Emotional Muslims return to mosques after shooting - GulfToday

Emotional Muslims return to mosques after shooting

Christchurch-student1

Students and members of the public walk in the ‘March for Love’ event from North Hagley Park in to Christchurch on Saturday. Agence France-Presse

CHRISTCHURCH: Smelling of fresh paint, the two mosques in the New Zealand city of Christchurch where a gunman killed 50 worshippers last week reopened their doors on Saturday, with many survivors among the first to walk in and pray for those who died.

At the Al Noor Mosque, where more than 40 of the victims were killed by a suspected white supremacist, prayers resumed with armed police on site, but no graphic reminders of the mass shooting, New Zealand’s worst.

Muslims held emotional prayers Al Noor Mosque for the first time after the tragedy.

The Al Noor Mosque had been taken over by police for investigations and security reasons after alleged gunman Brenton Tarrant gunned down Muslims gathered there and at a smaller mosque for Friday prayers on March 15, killing 50 people.

Al Noor was handed back to the local Muslim community on Saturday and began allowing small groups onto its grounds around midday.

“We are allowing 15 people at a time, just to get some normality,” said Saiyad Hassen, a volunteer at Al Noor, adding that there were no plans yet to fully reopen.

Al Noor Mosque was handed back to the local Muslim community on Saturday and began allowing small groups onto its grounds around midday.

“We are allowing 15 people at a time, just to get some normality,” said Saiyad Hassen, a volunteer at Al Noor, adding that there were no plans yet to fully reopen.

Among the first to enter was massacre survivor Vohra Mohammad Huzef, who said two of his roommates were killed and that he managed to live only by hiding under bodies.

“I could feel the bullets hitting the people and I could feel the blood coming down on me from the people who were shot,” said Huzef, a Christchurch civil engineer originally from India. “Everyone wants to get back in again to give praise and to catch up. This is the central point of our community.”

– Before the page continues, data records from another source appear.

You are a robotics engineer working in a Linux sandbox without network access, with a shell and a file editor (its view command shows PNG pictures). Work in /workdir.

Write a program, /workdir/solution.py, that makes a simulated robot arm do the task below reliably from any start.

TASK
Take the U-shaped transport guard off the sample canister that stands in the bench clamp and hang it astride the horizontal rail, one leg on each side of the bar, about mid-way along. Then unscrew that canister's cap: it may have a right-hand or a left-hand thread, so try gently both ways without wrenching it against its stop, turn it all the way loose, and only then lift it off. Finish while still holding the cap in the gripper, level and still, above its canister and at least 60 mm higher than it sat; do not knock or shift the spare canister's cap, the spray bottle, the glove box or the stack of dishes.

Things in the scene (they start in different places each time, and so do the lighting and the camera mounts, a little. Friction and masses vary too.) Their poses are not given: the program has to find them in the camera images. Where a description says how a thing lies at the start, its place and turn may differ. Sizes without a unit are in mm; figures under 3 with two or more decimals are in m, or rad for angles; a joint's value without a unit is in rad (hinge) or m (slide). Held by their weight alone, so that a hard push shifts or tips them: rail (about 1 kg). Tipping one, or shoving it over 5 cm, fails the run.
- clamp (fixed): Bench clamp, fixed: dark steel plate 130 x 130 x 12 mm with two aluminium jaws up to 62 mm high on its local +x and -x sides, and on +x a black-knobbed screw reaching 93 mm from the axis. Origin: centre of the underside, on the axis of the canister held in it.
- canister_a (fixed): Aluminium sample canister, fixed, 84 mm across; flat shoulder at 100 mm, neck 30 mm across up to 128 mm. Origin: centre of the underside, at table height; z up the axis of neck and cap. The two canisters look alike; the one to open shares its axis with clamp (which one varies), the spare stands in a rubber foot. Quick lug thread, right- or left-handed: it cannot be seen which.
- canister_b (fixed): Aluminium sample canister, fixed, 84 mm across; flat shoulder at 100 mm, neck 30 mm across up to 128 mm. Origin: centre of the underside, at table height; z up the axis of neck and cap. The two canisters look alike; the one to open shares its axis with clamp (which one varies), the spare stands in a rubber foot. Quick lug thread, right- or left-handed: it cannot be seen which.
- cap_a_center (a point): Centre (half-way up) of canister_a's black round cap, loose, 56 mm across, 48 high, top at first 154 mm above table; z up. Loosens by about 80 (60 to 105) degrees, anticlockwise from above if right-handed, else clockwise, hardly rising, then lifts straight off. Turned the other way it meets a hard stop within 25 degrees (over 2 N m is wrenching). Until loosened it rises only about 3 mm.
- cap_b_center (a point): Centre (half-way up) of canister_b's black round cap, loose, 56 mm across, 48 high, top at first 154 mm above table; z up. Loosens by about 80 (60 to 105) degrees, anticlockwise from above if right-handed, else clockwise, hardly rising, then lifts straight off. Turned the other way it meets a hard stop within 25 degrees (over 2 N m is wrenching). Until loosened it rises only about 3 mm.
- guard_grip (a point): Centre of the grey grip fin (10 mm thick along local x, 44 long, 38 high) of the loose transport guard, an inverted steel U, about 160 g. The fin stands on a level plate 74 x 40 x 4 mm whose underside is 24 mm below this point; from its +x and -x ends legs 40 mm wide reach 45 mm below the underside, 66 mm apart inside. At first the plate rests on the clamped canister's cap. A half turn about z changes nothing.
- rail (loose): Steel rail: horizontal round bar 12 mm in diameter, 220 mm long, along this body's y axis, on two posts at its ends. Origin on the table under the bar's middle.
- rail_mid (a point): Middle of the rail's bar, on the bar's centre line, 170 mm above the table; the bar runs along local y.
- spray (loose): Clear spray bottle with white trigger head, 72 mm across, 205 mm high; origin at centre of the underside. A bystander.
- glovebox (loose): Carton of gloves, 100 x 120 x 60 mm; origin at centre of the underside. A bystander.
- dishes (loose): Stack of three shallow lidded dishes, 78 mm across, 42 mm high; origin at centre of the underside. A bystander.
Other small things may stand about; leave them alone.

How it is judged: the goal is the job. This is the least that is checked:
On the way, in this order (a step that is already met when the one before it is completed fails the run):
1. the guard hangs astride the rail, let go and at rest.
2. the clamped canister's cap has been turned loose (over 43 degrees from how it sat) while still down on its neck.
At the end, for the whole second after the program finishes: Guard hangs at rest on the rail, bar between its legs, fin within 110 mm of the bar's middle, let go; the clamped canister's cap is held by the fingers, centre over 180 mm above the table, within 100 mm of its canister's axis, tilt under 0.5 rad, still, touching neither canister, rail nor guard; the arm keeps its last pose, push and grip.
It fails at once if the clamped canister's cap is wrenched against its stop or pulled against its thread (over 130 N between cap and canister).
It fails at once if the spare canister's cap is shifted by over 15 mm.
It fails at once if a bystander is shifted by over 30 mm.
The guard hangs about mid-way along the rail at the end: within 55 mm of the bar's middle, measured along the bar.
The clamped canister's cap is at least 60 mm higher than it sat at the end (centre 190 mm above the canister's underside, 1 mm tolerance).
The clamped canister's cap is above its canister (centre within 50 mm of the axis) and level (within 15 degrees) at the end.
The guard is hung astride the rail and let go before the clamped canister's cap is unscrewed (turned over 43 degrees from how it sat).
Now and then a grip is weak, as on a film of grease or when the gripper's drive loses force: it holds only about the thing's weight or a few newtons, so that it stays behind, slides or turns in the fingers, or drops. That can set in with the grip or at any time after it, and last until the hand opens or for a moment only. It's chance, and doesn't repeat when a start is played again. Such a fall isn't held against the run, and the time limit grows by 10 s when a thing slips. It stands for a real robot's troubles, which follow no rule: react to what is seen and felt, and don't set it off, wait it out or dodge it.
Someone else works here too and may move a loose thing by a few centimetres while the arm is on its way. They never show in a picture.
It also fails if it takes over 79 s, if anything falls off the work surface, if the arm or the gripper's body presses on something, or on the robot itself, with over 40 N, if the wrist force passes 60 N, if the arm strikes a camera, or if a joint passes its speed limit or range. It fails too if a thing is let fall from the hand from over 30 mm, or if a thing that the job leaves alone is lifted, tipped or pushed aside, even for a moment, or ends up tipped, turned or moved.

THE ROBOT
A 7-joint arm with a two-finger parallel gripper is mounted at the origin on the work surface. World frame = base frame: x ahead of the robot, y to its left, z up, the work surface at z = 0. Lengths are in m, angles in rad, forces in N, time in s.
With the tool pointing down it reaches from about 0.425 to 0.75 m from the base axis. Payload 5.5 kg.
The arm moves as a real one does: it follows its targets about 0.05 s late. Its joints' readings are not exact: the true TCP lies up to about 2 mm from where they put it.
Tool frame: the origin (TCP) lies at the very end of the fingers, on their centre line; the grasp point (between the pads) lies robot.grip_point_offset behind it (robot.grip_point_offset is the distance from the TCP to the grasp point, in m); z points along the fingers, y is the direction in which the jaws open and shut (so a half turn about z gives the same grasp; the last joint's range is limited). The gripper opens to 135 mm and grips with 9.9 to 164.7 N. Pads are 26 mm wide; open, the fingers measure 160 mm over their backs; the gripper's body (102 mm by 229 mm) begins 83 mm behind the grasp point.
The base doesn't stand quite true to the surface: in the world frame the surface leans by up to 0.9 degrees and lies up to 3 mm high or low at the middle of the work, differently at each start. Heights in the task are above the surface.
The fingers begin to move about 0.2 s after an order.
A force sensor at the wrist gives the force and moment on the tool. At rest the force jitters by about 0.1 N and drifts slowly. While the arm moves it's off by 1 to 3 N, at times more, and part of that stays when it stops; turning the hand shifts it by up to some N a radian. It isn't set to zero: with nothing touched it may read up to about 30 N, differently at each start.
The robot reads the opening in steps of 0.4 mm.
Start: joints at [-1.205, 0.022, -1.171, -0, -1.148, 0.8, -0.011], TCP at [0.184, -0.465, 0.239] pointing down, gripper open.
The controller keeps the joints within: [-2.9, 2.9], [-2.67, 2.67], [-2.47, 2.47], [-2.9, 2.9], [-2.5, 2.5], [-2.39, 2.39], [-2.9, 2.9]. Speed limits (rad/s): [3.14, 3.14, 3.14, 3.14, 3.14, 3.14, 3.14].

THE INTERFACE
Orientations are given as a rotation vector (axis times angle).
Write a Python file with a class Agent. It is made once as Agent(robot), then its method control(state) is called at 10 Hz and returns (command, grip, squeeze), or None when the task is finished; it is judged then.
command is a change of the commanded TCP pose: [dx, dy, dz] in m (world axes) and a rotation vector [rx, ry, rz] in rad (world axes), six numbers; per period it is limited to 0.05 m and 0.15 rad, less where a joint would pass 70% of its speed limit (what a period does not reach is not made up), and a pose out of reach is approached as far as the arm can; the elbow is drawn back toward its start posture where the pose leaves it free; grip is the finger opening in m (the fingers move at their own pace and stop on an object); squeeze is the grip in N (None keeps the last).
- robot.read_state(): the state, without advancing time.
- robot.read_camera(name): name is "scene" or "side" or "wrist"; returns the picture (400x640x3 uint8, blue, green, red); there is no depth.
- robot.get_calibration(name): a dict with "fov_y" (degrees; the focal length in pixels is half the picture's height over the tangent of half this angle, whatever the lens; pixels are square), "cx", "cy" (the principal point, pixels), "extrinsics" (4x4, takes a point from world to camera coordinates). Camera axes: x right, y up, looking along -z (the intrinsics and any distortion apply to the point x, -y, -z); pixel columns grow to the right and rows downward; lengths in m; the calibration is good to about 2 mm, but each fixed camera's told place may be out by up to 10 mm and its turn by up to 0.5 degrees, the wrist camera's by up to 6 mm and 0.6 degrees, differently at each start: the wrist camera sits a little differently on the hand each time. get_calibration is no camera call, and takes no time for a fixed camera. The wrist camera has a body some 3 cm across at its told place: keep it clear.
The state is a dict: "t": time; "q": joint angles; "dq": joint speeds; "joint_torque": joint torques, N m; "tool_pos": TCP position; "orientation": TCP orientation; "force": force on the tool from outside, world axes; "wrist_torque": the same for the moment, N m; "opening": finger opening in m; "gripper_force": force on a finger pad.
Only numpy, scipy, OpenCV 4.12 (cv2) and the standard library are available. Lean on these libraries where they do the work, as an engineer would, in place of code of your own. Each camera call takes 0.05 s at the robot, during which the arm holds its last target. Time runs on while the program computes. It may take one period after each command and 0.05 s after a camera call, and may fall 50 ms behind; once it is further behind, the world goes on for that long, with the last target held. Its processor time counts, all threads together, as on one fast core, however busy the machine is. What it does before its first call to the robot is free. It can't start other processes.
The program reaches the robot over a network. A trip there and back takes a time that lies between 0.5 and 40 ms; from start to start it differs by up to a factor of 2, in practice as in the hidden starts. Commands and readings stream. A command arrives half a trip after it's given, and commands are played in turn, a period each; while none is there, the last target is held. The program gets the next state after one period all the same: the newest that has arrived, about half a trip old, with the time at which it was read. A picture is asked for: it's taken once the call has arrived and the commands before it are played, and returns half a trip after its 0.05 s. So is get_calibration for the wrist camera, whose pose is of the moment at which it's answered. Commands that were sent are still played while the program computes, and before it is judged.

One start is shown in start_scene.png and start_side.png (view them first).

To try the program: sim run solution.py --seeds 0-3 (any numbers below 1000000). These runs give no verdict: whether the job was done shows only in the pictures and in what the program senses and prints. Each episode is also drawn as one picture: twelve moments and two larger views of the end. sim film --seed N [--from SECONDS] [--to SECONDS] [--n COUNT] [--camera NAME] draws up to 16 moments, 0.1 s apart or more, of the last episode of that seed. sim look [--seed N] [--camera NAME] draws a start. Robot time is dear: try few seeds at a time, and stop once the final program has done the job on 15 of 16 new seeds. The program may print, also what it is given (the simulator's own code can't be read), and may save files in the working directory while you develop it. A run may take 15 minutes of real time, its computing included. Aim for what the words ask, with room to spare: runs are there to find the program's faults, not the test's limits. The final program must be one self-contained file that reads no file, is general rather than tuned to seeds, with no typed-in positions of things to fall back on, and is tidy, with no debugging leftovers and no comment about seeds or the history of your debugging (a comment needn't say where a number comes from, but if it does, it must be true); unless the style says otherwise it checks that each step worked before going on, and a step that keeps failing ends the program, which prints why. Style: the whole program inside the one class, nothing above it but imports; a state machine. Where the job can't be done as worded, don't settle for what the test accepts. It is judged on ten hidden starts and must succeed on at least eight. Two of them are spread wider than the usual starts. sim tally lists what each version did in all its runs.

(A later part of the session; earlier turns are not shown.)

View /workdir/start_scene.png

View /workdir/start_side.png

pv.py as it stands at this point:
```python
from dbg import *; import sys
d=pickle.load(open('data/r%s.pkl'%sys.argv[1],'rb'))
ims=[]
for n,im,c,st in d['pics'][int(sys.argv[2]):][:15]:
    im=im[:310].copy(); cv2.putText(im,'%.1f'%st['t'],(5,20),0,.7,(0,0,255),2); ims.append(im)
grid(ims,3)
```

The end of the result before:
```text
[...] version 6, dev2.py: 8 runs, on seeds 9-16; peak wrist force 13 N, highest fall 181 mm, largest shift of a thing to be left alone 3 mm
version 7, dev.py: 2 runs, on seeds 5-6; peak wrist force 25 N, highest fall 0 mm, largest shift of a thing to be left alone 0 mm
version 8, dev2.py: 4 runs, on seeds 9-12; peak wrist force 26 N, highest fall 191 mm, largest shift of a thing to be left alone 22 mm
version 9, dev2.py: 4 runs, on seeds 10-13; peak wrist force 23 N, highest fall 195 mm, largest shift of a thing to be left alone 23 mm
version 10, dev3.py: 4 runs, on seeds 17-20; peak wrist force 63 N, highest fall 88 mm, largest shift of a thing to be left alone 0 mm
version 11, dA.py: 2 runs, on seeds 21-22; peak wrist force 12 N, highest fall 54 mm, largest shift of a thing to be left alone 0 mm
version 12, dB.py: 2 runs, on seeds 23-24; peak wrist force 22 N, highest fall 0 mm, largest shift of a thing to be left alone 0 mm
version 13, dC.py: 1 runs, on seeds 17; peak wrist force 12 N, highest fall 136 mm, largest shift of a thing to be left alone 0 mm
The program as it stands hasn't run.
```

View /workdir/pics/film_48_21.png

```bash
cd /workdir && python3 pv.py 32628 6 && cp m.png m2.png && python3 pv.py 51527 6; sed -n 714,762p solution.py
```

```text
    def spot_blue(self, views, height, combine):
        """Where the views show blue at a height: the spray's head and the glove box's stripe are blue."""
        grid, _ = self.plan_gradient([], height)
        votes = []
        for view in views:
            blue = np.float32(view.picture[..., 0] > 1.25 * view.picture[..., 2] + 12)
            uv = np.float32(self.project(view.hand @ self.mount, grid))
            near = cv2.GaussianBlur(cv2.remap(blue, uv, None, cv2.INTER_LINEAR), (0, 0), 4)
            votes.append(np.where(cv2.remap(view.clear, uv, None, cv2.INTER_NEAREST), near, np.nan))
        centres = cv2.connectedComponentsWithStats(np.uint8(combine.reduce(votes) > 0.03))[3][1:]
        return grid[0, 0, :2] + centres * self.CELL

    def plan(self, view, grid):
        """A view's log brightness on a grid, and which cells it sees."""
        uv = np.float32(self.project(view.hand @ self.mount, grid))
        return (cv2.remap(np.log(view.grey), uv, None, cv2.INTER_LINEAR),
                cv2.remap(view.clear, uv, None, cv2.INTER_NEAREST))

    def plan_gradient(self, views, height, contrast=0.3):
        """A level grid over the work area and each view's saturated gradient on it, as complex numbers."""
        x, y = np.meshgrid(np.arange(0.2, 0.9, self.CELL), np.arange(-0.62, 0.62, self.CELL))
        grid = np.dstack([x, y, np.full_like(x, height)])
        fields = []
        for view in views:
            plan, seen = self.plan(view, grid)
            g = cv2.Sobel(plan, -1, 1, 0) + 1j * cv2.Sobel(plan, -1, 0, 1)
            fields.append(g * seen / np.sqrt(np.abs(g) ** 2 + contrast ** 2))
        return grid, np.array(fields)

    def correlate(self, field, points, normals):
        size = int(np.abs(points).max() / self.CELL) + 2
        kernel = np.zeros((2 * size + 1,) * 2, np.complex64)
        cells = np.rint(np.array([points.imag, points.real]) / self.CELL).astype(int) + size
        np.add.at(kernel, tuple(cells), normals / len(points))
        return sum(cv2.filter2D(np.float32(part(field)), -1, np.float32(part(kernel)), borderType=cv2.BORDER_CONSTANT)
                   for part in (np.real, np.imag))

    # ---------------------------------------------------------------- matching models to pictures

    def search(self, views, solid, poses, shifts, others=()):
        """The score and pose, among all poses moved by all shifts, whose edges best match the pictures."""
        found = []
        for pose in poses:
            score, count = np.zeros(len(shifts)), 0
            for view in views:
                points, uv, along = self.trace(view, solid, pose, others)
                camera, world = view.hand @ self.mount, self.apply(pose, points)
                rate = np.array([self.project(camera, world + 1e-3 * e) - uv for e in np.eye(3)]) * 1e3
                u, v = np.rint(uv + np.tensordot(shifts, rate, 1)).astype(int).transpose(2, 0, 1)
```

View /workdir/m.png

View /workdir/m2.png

Aden Diriye, who lost his 3-year-old son, Mucad Ibrahim, in the attack, came back to the mosque with his friends. “I am very happy,” he said after praying.

“Allah is great to us. I was back as soon as we rebuilt, to pray.” Most victims of the shooting, which New Zealand Prime Minister Jacinda Ardern quickly denounced as a terrorist attack, were migrants or refugees and their deaths reverberated around the Islamic world.

Prince El Hassan Bin Talal of Jordan, who visited the Al Noor Mosque, said the attack assailed human dignity.

“This is a moment of deep anguish for all of us, all of humanity,” he said.

Police said they were reopening the nearby Linwood mosque, the second to be attacked during Friday prayers last week, as well.

In the wake of the terrorist attacks on two New Zealand mosques, UN Secretary-General Antonio Guterres has announced his intention to launch a UN action plan for the safeguarding of religious sites, declaring that “mosques and all places of prayer and contemplation should be safe havens, not sites of terror.”

Guterres was addressing representatives of the press at the Islamic Cultural Centre of New York, to show his solidarity with the worldwide Muslim community.

The UN chief spoke, with a “heavy and full heart,” of the grief and sympathy felt for the families of the victims, and the moving displays of “leadership, love and community from the people of New Zealand.”

“Around the world, we have seen ever-rising anti-Muslim hatred, anti-Semitism, hate speech and bigotry. The cancer is spreading. It is our duty to find the cure,” Guterres added.

Although the attack was “utterly appalling,” he said that it was not utterly surprising, because “around the world, we have seen ever-rising anti-Muslim hatred, anti-Semitism, hate speech and bigotry.”

New Zealand has been under heightened security alert since the attack with Ardern moving quickly with a new tough law banning some of the guns used in the March 15 shooting.  Ashif Shaikh, who was in the Al Noor mosque on the day of the massacre in which two of his housemates were killed and who came back on Saturday, said he would not be deterred.

“It is the place where we pray, where we meet, we’ll be back, yeah,” he said.

Earlier on Saturday, about 3,000 people walked through Christchurch in a “march for love” as the city seeks to heal from its tragedy.